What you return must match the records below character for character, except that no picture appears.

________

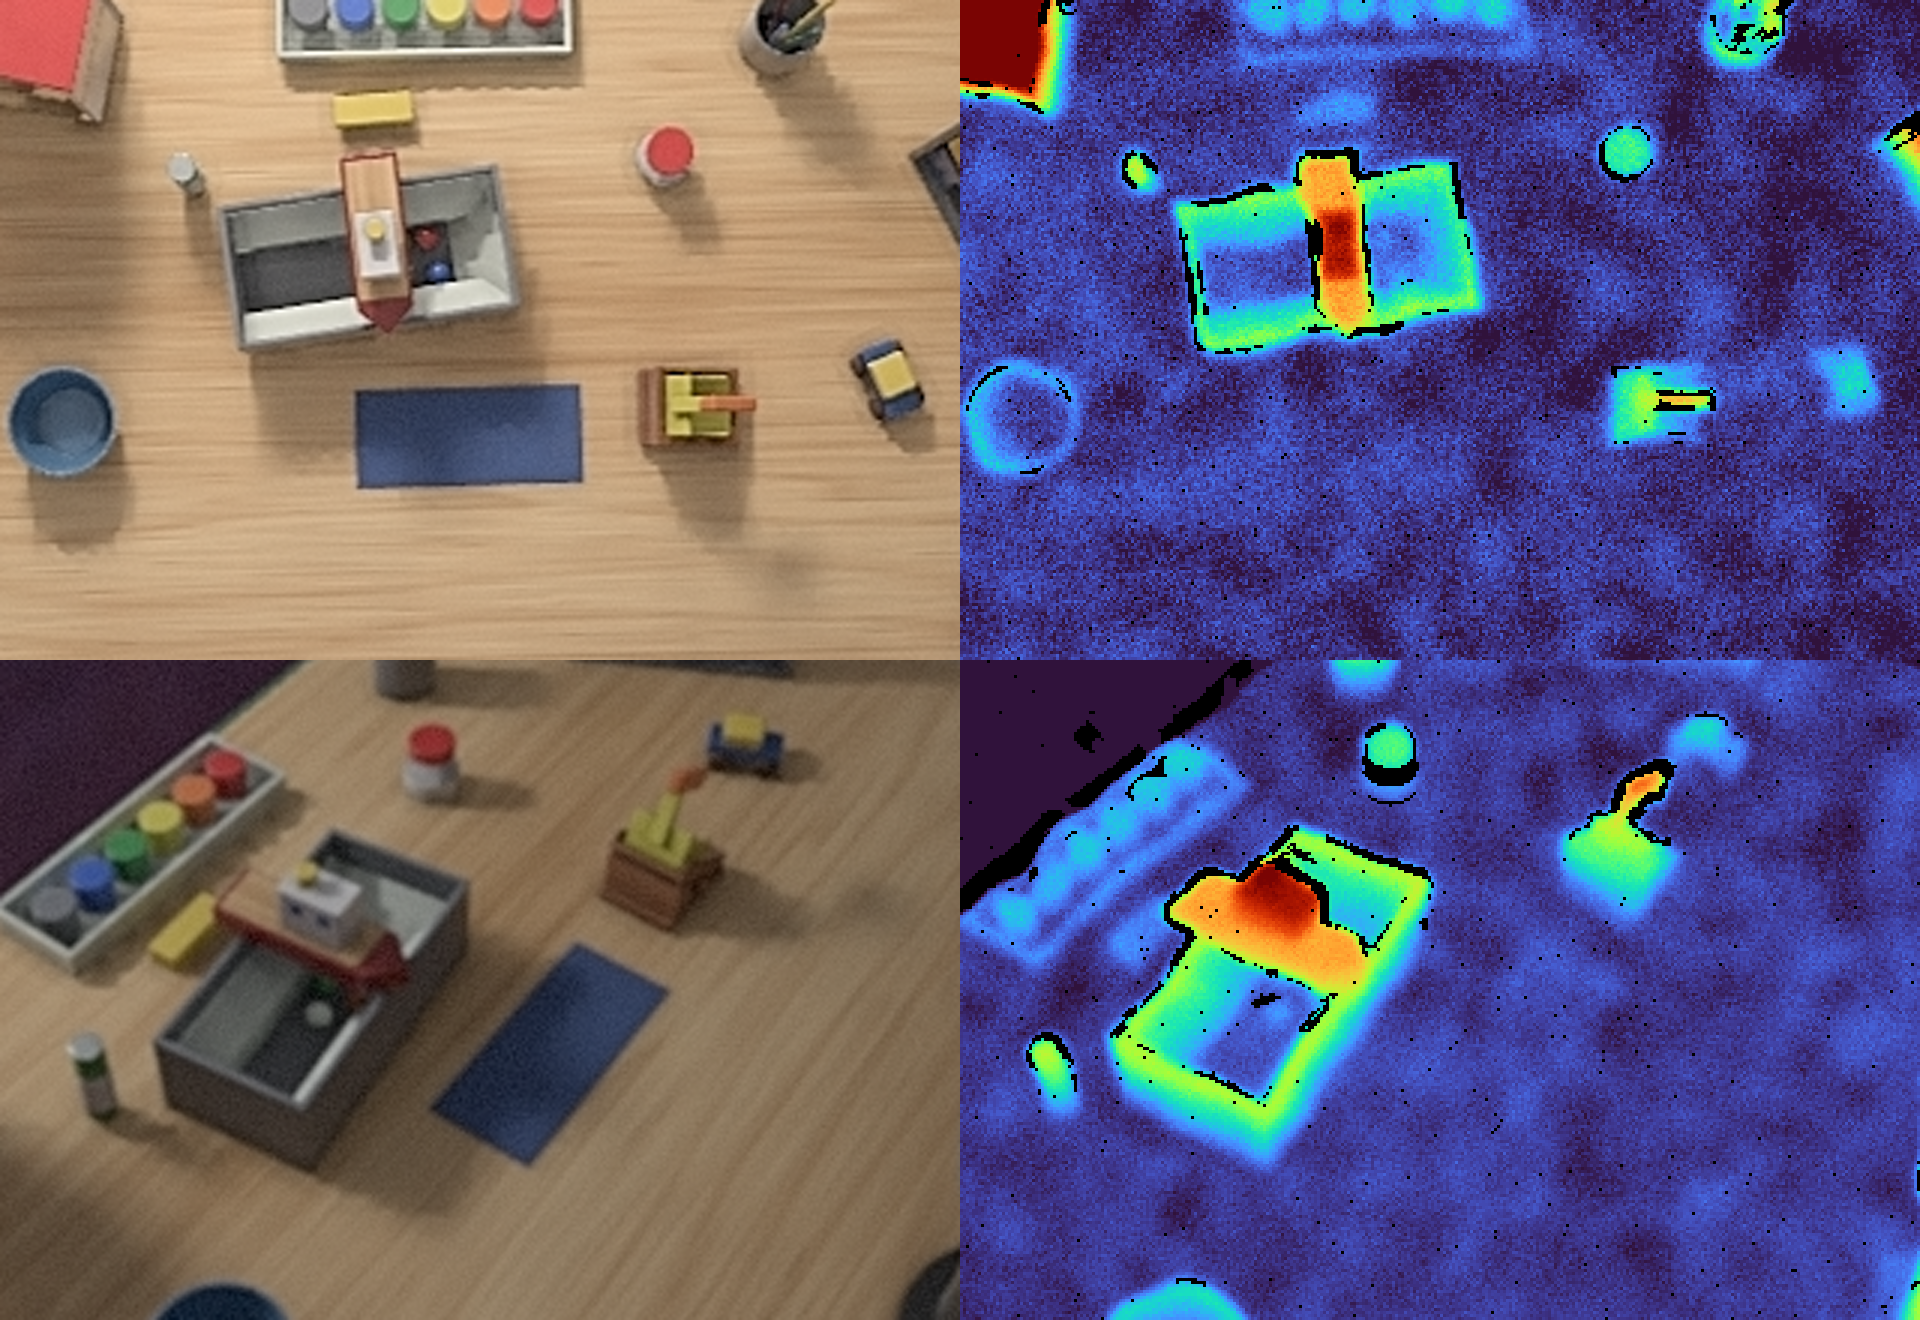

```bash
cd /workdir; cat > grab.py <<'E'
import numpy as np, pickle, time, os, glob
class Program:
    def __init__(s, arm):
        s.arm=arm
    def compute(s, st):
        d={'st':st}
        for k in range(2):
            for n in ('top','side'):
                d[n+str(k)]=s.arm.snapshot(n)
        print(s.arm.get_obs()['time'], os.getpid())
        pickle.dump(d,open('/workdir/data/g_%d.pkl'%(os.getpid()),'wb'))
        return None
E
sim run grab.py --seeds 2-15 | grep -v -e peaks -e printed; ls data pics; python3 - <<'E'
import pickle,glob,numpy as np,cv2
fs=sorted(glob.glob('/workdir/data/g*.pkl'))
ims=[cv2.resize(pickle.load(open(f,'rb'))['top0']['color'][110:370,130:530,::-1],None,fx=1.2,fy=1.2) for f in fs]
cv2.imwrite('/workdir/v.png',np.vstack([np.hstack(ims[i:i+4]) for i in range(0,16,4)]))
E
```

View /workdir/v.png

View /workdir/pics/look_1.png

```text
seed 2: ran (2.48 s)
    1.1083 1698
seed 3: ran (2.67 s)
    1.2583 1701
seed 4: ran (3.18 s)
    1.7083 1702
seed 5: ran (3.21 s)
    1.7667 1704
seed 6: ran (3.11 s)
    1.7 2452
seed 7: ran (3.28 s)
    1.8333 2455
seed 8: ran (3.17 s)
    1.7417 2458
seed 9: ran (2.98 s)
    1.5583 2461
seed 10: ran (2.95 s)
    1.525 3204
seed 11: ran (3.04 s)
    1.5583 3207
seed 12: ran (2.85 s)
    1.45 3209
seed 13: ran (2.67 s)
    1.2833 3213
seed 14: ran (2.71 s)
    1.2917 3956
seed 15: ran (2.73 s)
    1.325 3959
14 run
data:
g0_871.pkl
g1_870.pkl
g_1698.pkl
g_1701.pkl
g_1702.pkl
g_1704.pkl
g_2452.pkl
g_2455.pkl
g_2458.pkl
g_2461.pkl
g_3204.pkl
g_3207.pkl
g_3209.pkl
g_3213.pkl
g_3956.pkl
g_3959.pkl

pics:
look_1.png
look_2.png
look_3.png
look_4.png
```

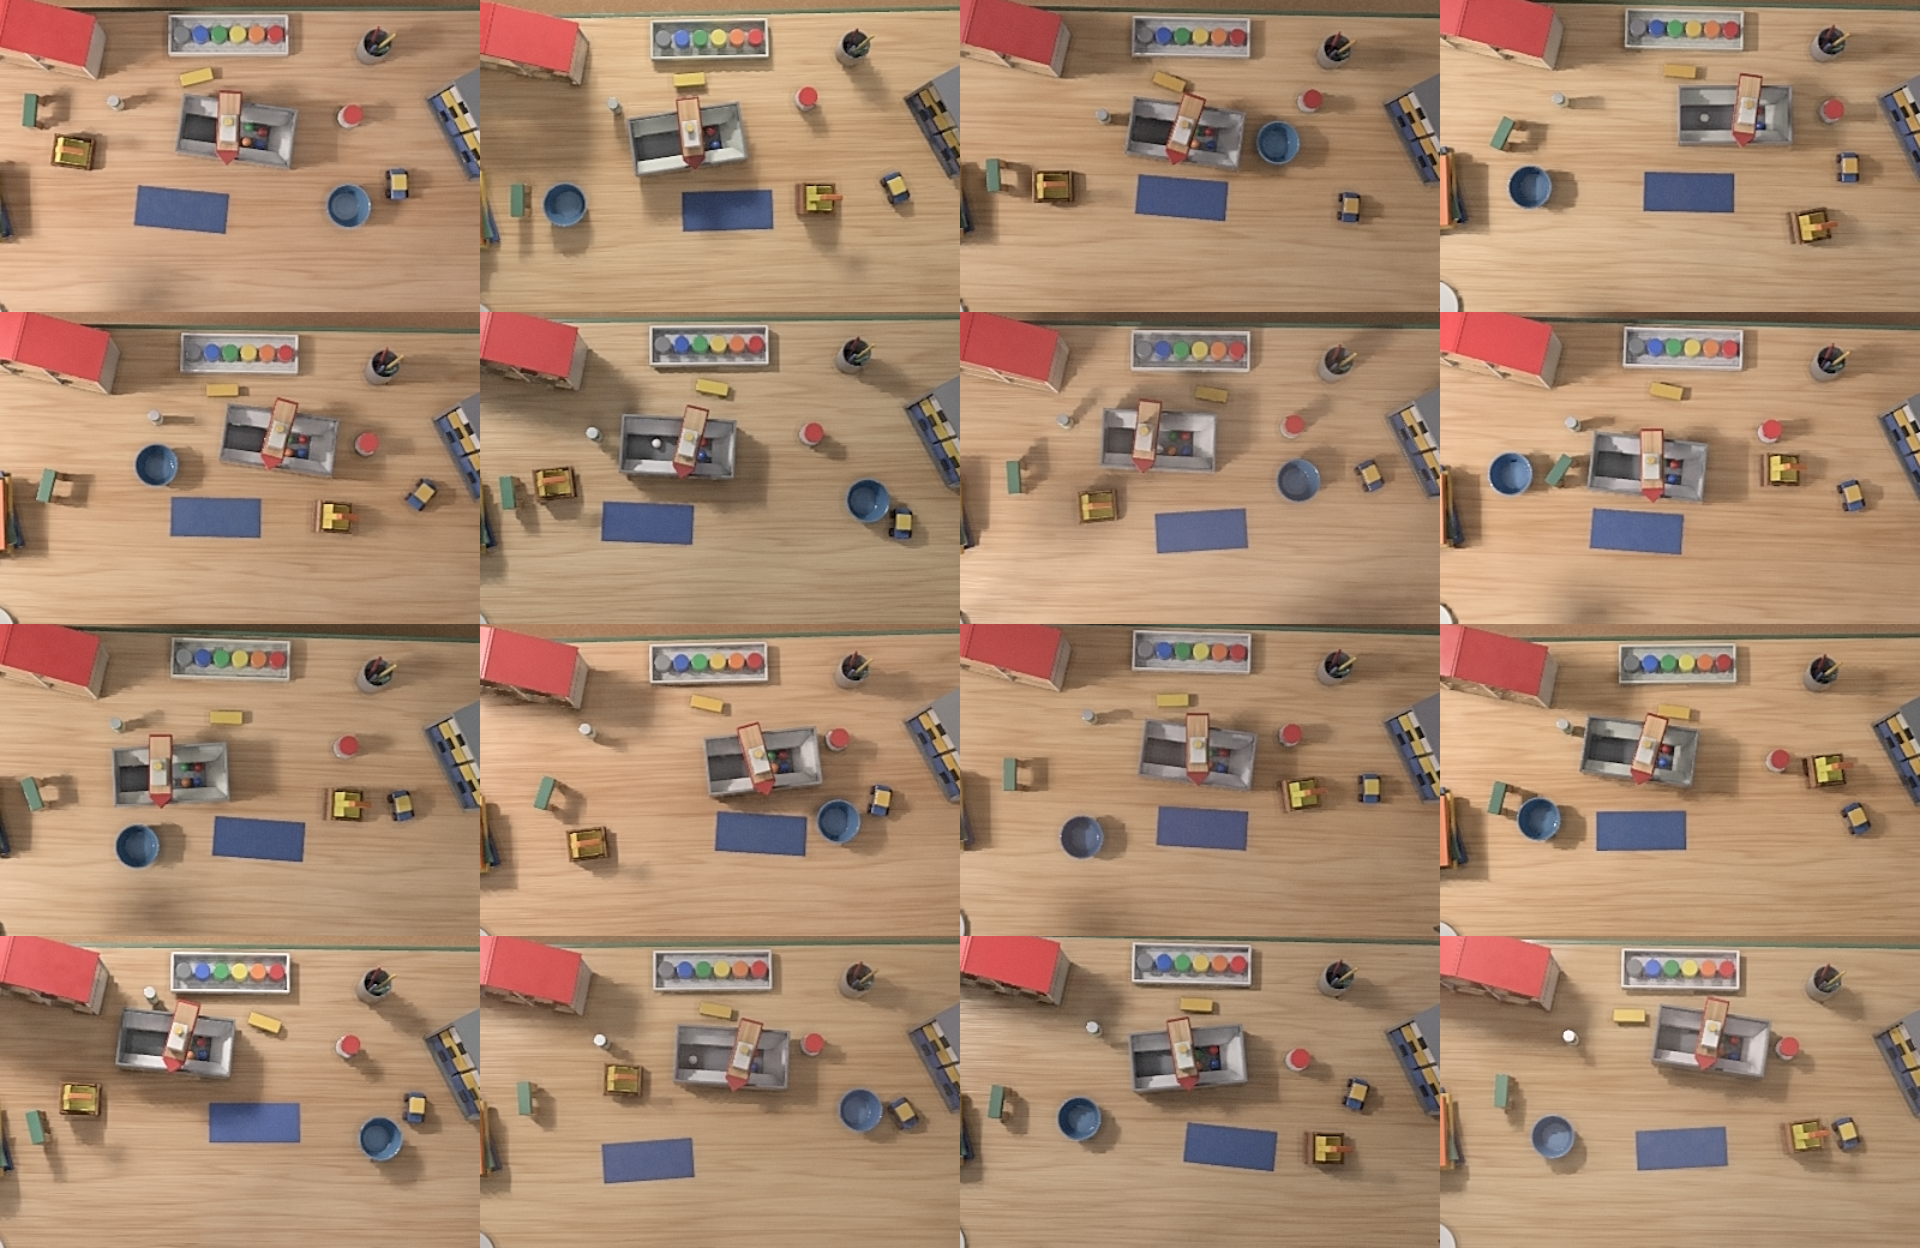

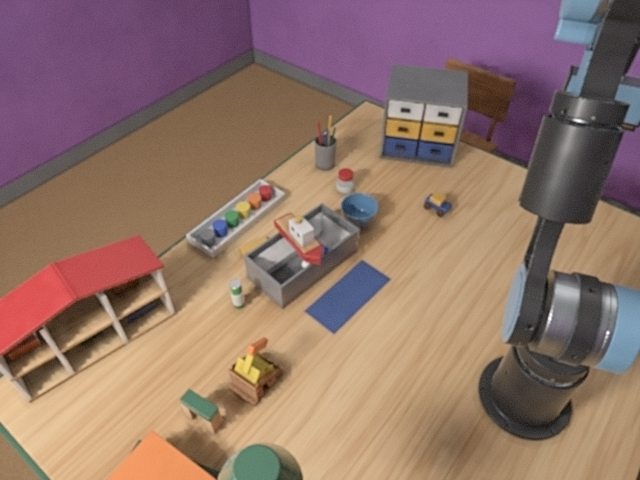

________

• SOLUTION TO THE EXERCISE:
```bash
cd /workdir; cat > grab.py <<'E'
import numpy as np, pickle, time, os, glob
class Program:
    def __init__(s, arm):
        s.arm=arm
    def compute(s, st):
        d={'st':st}
        for k in range(2):
            for n in ('top','side'):
                d[n+str(k)]=s.arm.snapshot(n)
        print(s.arm.get_obs()['time'], os.getpid())
        pickle.dump(d,open('/workdir/data/g_%d.pkl'%(os.getpid()),'wb'))
        return None
E
sim run grab.py --seeds 2-15 | grep -v -e peaks -e printed; ls data pics; python3 - <<'E'
import pickle,glob,numpy as np,cv2
fs=sorted(glob.glob('/workdir/data/g*.pkl'))
ims=[cv2.resize(pickle.load(open(f,'rb'))['top0']['color'][110:370,130:530,::-1],None,fx=1.2,fy=1.2) for f in fs]
cv2.imwrite('/workdir/v.png',np.vstack([np.hstack(ims[i:i+4]) for i in range(0,16,4)]))
E
```

View /workdir/v.png

View /workdir/pics/look_1.png

```text
seed 2: ran (2.48 s)
    1.1083 1698
seed 3: ran (2.67 s)
    1.2583 1701
seed 4: ran (3.18 s)
    1.7083 1702
seed 5: ran (3.21 s)
    1.7667 1704
seed 6: ran (3.11 s)
    1.7 2452
seed 7: ran (3.28 s)
    1.8333 2455
seed 8: ran (3.17 s)
    1.7417 2458
seed 9: ran (2.98 s)
    1.5583 2461
seed 10: ran (2.95 s)
    1.525 3204
seed 11: ran (3.04 s)
    1.5583 3207
seed 12: ran (2.85 s)
    1.45 3209
seed 13: ran (2.67 s)
    1.2833 3213
seed 14: ran (2.71 s)
    1.2917 3956
seed 15: ran (2.73 s)
    1.325 3959
14 run
data:
g0_871.pkl
g1_870.pkl
g_1698.pkl
g_1701.pkl
g_1702.pkl
g_1704.pkl
g_2452.pkl
g_2455.pkl
g_2458.pkl
g_2461.pkl
g_3204.pkl
g_3207.pkl
g_3209.pkl
g_3213.pkl
g_3956.pkl
g_3959.pkl

pics:
look_1.png
look_2.png
look_3.png
look_4.png
```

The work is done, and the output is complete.